Global Brands Hit by Boycotts as McDonald’s Reports Weaker Sales

0
578
Reading Time: 2 minutes

• Widespread boycotts result in weaker sales for McDonald’s as the multinational corporation falls short of growth targets, particularly in the Middle East.

• Domestic alternatives, like Spiro Spathis in Egypt, gain traction potentially reducing reliance on Western goods in the Middle East.

As a result of widespread boycotting by Muslims and non-Muslims alike, multinational corporations are finding themselves in a tough spot, seeing reduced sales and progressively losing their reputations in many parts of the world. Notably, McDonald’s, Starbucks, Coca-Cola and Domino’s are among the high-profile names that have been affected by the boycotts due to their ties with Israel.

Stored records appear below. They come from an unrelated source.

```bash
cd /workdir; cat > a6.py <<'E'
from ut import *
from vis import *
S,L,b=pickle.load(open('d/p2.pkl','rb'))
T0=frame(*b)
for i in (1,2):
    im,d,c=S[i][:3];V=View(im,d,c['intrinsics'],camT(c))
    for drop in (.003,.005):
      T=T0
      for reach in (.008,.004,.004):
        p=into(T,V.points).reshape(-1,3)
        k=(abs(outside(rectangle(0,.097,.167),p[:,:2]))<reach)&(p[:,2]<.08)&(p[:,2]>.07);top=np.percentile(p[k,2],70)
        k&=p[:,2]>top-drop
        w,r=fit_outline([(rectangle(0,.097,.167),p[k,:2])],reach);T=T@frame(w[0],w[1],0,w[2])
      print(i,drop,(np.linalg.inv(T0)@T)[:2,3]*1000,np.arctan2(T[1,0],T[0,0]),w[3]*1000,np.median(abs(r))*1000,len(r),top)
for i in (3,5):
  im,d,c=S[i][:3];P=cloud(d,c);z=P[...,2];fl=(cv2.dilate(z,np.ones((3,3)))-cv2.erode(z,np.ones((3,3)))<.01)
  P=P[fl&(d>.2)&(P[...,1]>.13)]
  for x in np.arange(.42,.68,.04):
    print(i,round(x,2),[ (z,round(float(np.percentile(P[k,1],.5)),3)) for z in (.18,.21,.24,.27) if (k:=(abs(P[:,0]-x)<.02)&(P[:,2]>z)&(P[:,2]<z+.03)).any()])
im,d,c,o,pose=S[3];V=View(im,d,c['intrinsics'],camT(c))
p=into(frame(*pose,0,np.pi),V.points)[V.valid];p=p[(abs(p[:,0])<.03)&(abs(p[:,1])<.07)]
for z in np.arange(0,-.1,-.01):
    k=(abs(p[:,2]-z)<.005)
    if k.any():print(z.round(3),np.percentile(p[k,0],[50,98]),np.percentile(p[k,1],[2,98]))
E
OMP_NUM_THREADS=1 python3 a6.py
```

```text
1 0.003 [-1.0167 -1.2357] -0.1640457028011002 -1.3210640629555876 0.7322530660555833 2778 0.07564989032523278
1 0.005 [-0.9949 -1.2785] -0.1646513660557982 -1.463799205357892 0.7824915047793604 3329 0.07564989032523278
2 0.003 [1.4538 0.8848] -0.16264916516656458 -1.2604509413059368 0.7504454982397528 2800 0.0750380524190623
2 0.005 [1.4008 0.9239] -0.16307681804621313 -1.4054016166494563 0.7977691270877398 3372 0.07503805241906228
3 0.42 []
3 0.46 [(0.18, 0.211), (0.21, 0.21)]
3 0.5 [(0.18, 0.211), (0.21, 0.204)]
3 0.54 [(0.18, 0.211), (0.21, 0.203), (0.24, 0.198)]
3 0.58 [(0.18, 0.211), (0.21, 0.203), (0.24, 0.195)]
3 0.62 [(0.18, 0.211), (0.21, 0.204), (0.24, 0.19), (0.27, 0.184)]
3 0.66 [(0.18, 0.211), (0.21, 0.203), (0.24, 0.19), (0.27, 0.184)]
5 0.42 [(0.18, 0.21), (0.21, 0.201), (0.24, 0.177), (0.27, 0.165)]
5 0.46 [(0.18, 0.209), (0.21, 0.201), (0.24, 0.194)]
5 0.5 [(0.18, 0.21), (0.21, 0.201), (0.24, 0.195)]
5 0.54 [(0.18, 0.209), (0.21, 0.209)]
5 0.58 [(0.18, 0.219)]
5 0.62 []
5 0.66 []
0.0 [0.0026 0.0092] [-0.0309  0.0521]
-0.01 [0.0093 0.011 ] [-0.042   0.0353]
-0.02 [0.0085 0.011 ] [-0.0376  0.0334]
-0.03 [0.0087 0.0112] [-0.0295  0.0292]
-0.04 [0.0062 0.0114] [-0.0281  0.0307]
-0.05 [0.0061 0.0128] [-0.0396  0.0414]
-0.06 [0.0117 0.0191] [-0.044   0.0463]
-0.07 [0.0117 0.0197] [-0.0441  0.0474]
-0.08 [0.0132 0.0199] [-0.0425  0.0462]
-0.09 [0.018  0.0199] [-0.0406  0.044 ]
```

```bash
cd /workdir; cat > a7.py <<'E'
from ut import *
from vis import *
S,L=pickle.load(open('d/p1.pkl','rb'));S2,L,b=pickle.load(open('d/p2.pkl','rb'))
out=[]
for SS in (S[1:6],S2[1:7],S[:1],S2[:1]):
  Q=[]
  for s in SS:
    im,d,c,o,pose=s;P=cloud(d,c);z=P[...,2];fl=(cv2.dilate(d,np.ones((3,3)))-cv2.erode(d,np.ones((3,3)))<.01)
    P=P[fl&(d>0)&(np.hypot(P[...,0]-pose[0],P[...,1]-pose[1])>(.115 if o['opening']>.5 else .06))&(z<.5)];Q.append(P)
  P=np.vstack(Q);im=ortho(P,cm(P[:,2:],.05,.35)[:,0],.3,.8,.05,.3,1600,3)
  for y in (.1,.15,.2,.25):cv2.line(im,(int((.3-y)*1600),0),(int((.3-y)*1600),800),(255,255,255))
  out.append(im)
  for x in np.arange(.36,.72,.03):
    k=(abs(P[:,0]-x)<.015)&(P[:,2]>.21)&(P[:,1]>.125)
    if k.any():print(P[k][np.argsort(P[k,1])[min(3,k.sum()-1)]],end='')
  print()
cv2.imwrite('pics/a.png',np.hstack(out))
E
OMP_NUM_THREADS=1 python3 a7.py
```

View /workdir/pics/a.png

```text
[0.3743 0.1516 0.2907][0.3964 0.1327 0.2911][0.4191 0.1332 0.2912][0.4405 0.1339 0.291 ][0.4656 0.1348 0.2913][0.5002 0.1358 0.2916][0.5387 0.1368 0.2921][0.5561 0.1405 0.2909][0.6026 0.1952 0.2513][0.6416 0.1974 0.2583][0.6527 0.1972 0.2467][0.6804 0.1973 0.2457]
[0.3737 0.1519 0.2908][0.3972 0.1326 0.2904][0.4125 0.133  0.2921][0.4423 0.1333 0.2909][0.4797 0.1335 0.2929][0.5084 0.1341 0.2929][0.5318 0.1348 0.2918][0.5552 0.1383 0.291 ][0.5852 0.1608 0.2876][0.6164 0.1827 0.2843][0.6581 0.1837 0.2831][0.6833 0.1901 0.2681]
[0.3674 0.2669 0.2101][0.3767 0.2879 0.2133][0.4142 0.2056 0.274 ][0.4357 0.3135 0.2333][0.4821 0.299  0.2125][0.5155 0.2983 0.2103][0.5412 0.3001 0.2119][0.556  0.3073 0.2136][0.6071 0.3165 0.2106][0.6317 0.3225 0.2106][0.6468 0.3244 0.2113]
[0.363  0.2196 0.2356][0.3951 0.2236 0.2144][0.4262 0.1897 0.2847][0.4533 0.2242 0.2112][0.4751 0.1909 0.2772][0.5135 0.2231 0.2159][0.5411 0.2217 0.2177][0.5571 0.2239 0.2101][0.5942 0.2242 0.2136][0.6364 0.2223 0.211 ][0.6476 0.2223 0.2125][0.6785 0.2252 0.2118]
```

McDonald’s has recently reported weaker-than-expected sales in its fourth quarter. The company attributed this downturn to a drop in demand at its restaurants in the Middle East and predominantly Muslim countries like Indonesia and Malaysia. Despite setting a growth target of 5.5% for sales in the Middle East, India, and China during the October to December period, McDonald’s fell significantly short, achieving only 0.7% growth. It is probable that sales contracted specifically in the Middle East. The global sales picture also reflects a slowdown, with a mere 3.4% growth during the same period, marking a notable deceleration from the robust 8.8% growth witnessed in the preceding quarter.

The controversy surrounding McDonald’s intensified when its Israel branch provided free meals to Israeli troops during the Gaza conflict, sparking widespread condemnation and calls for a global boycott. The impact has been particularly pronounced in the Middle East, where at least 5% of McDonald’s franchises are registered. Despite efforts by franchises in Saudi Arabia, Oman, Kuwait, the United Arab Emirates, Jordan, Bahrain, and Turkey to distance themselves from the free food campaign and pledge aid to Gaza, the company’s sales in the region have taken a hit.

Starbucks, another global giant, has also found itself losing sales. The coffee chain slashed its annual sales forecast after experiencing a significant impact on traffic and sales, particularly in the Middle East. Starbucks Workers United, a union representing thousands of baristas in the U.S., added fuel to the fire by expressing support for Palestinians in a now-deleted post, leading to a legal battle with Starbucks.

Coca-Cola, no stranger to controversy in the Middle East, has once again found its brand on social media boycott lists. The company’s past affiliations with Israel and its American identity have fueled the calls for a boycott. In Turkey, the parliament voted to remove Coca-Cola from shops and restaurants on its grounds, resulting in a reported 22% drop in sales for the last quarter of 2023.

In Egypt, the boycott of Coca-Cola and other American soft drinks has spurred the resurgence of Spiro Spathis, a century-old local soda brand. The brand has experienced a significant surge in sales amid the consumer shift away from American beverages. This is an interesting development it has the potential to contribute to reduced dependence on American and Western goods in the region. When consumers actively choose local alternatives over foreign products, it can influence market dynamics and promote the growth of domestic industries.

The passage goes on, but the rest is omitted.